As usual, Ladbrokes is giving odds on the winner that are based on nothing but the odds they gave last year which were based on nothing but the odds they gave the year before that etc. Good commentary here.

So, favourites? Personally I'm not disinclined to believe that it'll go to a poet this year, but then again that's what people have been saying for several years now to little effect. I'm hoping they'll look outside Europe this year, but I wouldn't be surprised if they don't...

But OK, my three names, looking only at authors I've read and who I think have a somewhat realistic shot:
1. Mario Vargas Llosa, Peru. Because they've been picking off some of the "Oh, right, he/she's still alive" names lately (Lessing, Pinter, etc), and he's been discussed for so long it'd be a bit of an upset if he actually gets it. Read: Feast of the Goat.
2. Ngugi wa Thiong'o, Kenya. Because he's one of the great African novelists, one of the few writing in an actual African language, and he's still active in both writing and debate. Read: Wizard of the Crow.
3. Antonio Tabucchi, Italy. Great writer, sadly underappreciated in the English-speaking world. Read: Pereira Declares.
 
Also, since I've been discussing this online for a few years now and the same questions keep coming up, I thought I'd collect them together in (reposted from last year):

The Nobel Prize for Literature: A Slightly Irreverent FAQ

(Oh, and there's a proper one here.)

What is it?

The Nobel Prize for Literature is one of 5 annual prizes awarded since 1901 according to the last will of industrialist Alfred Nobel (1833-1896), also known for inventing dynamite. (The others are Chemistry, Medicine, Physics and Peace; the Swedish National Bank invented an economics prize "in memory of Alfred Nobel" that isn't official but sort of piggybacks on the others.) The money (currently about 10 million SEK or US$1.5 million for each winner) comes from Nobel’s will. Yes, still. Nobody ever lost money by inventing good ways of destroying things.

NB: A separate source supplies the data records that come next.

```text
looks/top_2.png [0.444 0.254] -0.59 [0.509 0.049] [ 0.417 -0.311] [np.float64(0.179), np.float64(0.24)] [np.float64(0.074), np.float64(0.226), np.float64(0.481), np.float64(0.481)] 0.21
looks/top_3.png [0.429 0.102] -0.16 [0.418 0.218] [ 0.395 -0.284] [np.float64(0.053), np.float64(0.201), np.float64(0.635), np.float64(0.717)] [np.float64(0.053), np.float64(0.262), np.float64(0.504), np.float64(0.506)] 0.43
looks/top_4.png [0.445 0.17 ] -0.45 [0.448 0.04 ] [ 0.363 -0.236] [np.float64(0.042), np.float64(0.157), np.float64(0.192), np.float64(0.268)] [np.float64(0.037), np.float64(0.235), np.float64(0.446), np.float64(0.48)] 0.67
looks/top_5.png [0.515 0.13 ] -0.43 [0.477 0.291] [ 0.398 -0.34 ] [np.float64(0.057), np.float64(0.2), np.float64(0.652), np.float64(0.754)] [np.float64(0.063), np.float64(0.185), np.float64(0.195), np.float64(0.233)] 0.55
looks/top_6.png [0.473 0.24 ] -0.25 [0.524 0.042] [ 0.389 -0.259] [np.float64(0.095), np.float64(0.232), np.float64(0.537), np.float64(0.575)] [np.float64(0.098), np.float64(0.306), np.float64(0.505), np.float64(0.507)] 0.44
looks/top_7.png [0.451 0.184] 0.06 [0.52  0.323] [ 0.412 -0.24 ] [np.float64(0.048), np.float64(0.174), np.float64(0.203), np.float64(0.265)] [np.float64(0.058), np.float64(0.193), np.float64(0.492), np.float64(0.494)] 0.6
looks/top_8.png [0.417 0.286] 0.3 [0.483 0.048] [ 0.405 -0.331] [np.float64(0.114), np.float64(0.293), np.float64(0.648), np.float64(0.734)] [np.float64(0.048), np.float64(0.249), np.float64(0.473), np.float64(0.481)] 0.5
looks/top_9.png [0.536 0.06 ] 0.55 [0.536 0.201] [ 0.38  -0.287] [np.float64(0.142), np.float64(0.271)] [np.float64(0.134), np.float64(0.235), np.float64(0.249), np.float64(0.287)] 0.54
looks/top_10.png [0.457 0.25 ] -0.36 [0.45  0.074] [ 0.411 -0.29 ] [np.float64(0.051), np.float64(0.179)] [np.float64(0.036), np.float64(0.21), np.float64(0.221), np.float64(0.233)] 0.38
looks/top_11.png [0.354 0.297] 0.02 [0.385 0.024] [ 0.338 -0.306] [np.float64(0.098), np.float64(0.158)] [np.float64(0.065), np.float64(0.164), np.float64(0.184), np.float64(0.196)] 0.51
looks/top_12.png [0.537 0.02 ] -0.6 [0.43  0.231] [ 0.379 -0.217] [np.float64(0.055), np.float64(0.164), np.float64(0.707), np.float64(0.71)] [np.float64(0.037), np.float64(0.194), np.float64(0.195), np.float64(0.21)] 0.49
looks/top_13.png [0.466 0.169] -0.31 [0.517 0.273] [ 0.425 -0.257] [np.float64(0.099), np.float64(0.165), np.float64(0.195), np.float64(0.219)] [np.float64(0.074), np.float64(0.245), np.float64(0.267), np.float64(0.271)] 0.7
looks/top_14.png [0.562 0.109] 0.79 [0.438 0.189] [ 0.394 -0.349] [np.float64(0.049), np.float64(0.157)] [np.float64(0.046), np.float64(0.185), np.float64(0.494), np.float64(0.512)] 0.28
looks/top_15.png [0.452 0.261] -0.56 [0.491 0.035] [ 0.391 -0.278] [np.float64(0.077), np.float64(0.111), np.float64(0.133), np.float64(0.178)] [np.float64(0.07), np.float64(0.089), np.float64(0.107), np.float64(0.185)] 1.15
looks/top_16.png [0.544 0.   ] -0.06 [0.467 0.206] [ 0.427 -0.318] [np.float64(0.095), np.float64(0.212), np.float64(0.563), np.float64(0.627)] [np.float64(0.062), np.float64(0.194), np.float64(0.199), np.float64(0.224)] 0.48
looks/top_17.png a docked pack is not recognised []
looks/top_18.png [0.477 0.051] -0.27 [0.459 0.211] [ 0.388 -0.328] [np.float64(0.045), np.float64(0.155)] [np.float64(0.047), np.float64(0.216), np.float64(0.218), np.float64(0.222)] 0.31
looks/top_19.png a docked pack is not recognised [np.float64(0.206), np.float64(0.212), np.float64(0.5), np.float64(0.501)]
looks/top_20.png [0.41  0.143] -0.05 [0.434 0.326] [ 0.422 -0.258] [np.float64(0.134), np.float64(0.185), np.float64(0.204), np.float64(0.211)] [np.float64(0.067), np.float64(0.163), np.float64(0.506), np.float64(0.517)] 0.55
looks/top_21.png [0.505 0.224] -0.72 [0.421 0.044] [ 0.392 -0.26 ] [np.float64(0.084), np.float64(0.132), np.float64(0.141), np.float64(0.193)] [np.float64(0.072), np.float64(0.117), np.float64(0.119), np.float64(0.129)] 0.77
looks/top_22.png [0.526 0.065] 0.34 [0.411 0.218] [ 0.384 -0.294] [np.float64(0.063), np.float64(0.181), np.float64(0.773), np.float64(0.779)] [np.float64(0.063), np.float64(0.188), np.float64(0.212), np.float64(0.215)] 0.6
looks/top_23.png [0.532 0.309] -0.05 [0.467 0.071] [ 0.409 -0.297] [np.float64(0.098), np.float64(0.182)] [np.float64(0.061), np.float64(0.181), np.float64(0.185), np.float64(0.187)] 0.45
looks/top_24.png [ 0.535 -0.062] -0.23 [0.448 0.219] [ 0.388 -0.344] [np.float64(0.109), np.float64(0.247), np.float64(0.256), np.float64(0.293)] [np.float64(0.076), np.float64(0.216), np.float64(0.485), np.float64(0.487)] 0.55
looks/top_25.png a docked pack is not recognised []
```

It's not awarded for any one piece of literature but for an author's collected works.

For some reason, it’s considered one of the most important literary awards. This is not an official title in any way.

Who gets it?

Well, first you have to be nominated. Here’s a list of who is allowed to nominate; basically, lots of people from all over the world. About 350 writers are nominated each year, including great and well-known novelists, poets you’ve never heard of, a couple of non-fiction writers, and Bob Dylan. The list of nominations, and the decision-making process itself, is confidential for 50 years. The Academy has no obligation to take all nominations seriously, there is no official short list, and apart from the Academy members themselves, none of the people doing the nominations have any say whatsoever in who gets it. In other words, being nominated is a bit like buying a lottery ticket; you can't win without it, but you're probably not going to win with it either.

So who gets it?

The winner of the Literature prize is, in keeping with Nobel's will, chosen by the Swedish Academy, an organisation founded in 1786 to “further the purity, strength, and sublimity of the Swedish language,” which mostly means publishing dictionaries and critical studies of 19th century literature. In other words, the Nobel is a comparatively new hobby for them. The Swedish Academy has 18 members (on paper, see below), mostly writers and literature scholars, each of whom is elected for life by the other members.

Note that each of the Nobel prizes (literature, chemistry, medicine, physics and peace) is decided by a different organisation. Who gets the Literature prize doesn't (or at least shouldn’t) have anything to do with who gets the other ones, and vice versa.

Right, so stop waffling, who gets it?

"The person who has produced in the field of literature the most outstanding work of an idealistic tendency."

…What the hell does that mean?

See, that's the thing: nobody really knows. That's what Nobel wrote in his will, and it’s up to the Swedish Academy to decide what he meant. The interpretation has changed several times over the last 100+ years.

Fine, fine. Who’s won it?

These guys. (And occasional gal.)

Doesn’t it only go to authors nobody’s ever heard of?

It’s rarely awarded to the latest best-sellers, true, and the Academy has a well-earned reputation for not picking the most obvious choices. It’s not intended to reflect popular taste.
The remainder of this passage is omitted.